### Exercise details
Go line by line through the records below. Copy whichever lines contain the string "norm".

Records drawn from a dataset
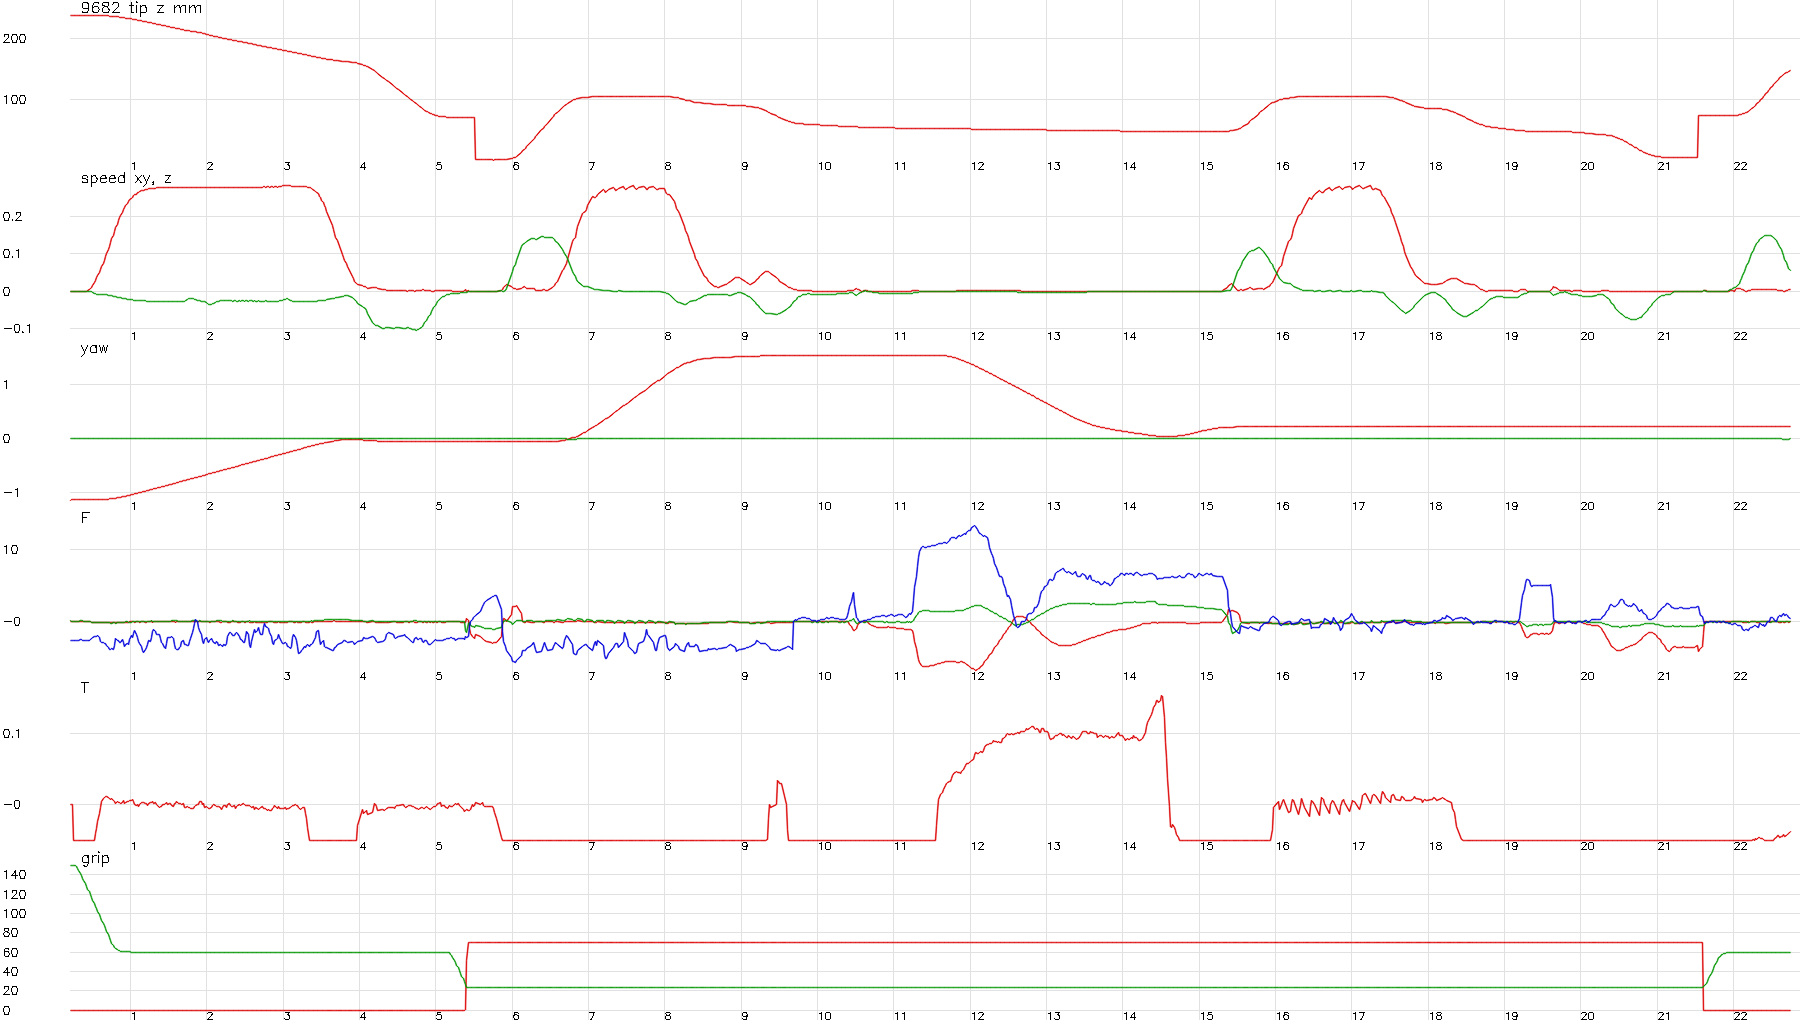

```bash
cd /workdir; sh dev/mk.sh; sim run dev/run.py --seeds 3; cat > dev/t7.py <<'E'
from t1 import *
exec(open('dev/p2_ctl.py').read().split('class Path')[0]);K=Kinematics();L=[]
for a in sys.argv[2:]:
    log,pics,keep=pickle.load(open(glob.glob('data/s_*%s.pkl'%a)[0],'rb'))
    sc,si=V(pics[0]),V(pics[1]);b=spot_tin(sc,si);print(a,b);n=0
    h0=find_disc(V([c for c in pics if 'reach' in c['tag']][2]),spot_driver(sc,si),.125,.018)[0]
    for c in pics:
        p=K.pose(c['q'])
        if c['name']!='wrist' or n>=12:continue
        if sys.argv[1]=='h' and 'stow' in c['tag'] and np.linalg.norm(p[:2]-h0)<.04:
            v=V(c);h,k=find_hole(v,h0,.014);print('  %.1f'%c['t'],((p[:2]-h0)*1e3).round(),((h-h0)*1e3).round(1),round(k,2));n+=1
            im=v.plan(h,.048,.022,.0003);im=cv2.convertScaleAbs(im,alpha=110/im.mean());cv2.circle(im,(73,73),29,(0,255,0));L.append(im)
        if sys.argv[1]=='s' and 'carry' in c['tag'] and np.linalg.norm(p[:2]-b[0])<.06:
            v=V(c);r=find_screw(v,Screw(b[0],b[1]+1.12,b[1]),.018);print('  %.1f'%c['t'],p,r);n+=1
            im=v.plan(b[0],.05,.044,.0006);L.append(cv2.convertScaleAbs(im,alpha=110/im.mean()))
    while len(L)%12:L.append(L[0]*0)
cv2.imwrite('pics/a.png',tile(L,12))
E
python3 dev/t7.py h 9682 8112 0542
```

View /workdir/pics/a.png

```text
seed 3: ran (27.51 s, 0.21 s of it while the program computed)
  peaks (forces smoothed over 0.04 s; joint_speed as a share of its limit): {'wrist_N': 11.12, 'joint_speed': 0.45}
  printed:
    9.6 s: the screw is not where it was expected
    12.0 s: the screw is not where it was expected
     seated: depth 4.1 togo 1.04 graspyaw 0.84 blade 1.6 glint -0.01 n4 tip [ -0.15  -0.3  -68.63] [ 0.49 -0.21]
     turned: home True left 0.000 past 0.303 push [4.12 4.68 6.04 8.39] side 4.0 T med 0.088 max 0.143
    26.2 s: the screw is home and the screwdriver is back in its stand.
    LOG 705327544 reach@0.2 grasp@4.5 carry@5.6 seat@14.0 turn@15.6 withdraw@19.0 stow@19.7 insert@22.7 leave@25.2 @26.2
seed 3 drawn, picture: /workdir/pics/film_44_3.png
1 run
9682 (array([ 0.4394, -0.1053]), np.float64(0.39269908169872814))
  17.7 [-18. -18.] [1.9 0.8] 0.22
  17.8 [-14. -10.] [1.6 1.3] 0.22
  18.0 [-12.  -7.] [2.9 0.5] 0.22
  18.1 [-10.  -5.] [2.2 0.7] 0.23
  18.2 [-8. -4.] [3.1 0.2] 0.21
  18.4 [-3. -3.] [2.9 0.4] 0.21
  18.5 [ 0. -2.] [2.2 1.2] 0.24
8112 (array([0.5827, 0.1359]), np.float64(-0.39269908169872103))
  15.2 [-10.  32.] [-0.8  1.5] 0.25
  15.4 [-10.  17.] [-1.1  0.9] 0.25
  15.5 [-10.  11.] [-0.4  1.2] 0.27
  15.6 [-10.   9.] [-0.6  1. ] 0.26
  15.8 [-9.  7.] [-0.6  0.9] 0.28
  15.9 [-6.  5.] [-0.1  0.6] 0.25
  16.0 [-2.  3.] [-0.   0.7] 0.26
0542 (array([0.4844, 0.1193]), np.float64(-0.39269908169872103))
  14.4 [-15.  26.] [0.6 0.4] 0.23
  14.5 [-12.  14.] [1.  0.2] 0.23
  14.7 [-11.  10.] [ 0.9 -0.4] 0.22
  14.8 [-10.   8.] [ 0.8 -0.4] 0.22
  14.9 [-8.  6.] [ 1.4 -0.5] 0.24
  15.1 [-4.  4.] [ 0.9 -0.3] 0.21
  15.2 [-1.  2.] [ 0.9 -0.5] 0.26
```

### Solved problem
        if sys.argv[1]=='h' and 'stow' in c['tag'] and np.linalg.norm(p[:2]-h0)<.04:
        if sys.argv[1]=='s' and 'carry' in c['tag'] and np.linalg.norm(p[:2]-b[0])<.06:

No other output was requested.